Auf eine Million Moleküle in der Luft entfallen lediglich 400 auf CO2: Das Herausfiltern des Treibhausgases aus der Luft mit grossen Ventilatoren ist deshalb äusserst energie- und kostenintensiv. Die Firma Climeworks, ein Spin-off der ETH, hat in den letzten sieben Jahren erste Anlagen gebaut, die der Luft CO2 entnehmen. Anschliessend wird es tief unter der Erde gespeichert, wo es mineralisiert. Dazu hat Climeworks Verträge mit 170 Firmenkunden abgeschlossen, darunter Swiss Re, UBS, JP Morgan oder Microsoft. Nun kommt mit Swiss die erste Airline dazu.
Grössenvorteile sollen Technik wettbewerbsfähig machen
Sowohl Climeworks als auch Swiss sind allerdings sehr zurückhaltend, wenn es um Details geht. Bekanntgegeben wurde am Donnerstag nur, dass der Vertrag zunächst auf sieben Jahre angesetzt ist. Der Lufthansa-Konzern, zu dem auch die Swiss gehört, hatte kürzlich mit einem Wettbewerber von Climeworks einen Vertrag über die Entnahme von 40 000 Tonnen über vier Jahre geschlossen. Das tönt zwar nach viel, doch die Lufthansa-Airlines haben voriges Jahr mit 23 Millionen Tonnen ein Vielfaches des Treibhausgases ausgestossen.
Gerade die Airlines stehen vor einer enormen Herausforderung, klimaneutral zu werden. Auf Elektro-Flugzeuge sollte man wegen des Gewichts der Batterie derzeit nicht setzen. Airbus plant bis 2035 immerhin erste mit Wasserstoff betriebene Flugzeuge für die Kurzstrecke. Nachhaltig hergestelltes Kerosin ist zwar eine Lösung, kostet aber ein Vielfaches des fossilen. Mit Climeworks will die Swiss einen Teil der schwer vermeidbaren Emissionen neutralisieren. Es handelt sich um Anschubfinanzierungen für eine Technologie, die derzeit noch sehr teuer ist.
Will man als Einzelperson – laut Climeworks haben sich seit 2017 etwa 20 000 Personen beteiligt – eine Tonne CO2 zum Verschwinden bringen, muss man dafür 1250 Franken aufwenden – ein enormer Betrag, wenn man bedenkt, dass zum Beispiel ein Economy-Flug nach New York gut 2 Tonnen CO2 ausstösst. Für industrielle Kunden gibt es natürlich Rabatt, aber der Preis liegt immer noch im «hohen dreistelligen» Bereich. Laut Mitteilung will die Swiss ihren Kunden die Möglichkeit geben, mit der Technik von Climeworks etwas für den Klimaschutz zu tun.

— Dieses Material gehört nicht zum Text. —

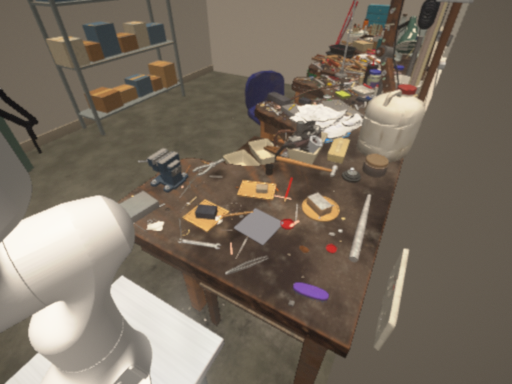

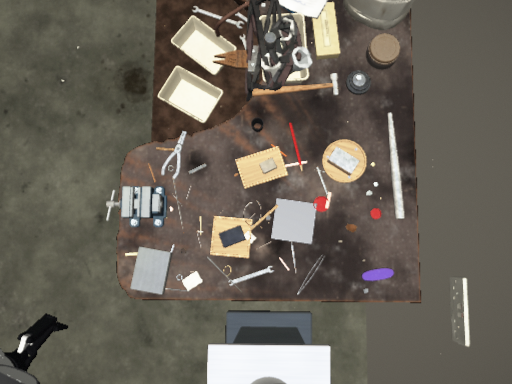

Climeworks zählt derzeit 450 Mitarbeitende. Es hat in Island zwei Anlagen gebaut, wobei die grössere mit einem Potenzial von 36 000 Tonnen pro Jahr voraussichtlich ab Mai produziert. Bei viel grösseren Anlagen, die auf 1 Million Tonnen negative Emissionen kommen, könnten sich die Kosten dank Grössenvorteilen auf 400 Dollar je Tonne reduzieren. Und wenn einmal Hunderte solcher Anlagen in Betrieb seien, seien auch Kosten von 200 Dollar denkbar, schreibt Climeworks.
Der Finanzchef Andreas Aepli zieht dabei Parallelen zur Entwicklung der Solarenergie. Im Jahr 2000 habe es rund 500 Dollar gekostet, um mit Solarstrom eine Tonne CO2 zu vermeiden, sagt er im Gespräch. Bis heute seien die Kapazitäten der Solarenergie um den Faktor 1000 ausgebaut worden, gleichzeitig seien die Kosten auf einen Zehntel gesunken. Climeworks hofft auf eine ähnliche Entwicklung bei der Entnahme und Speicherung von CO2.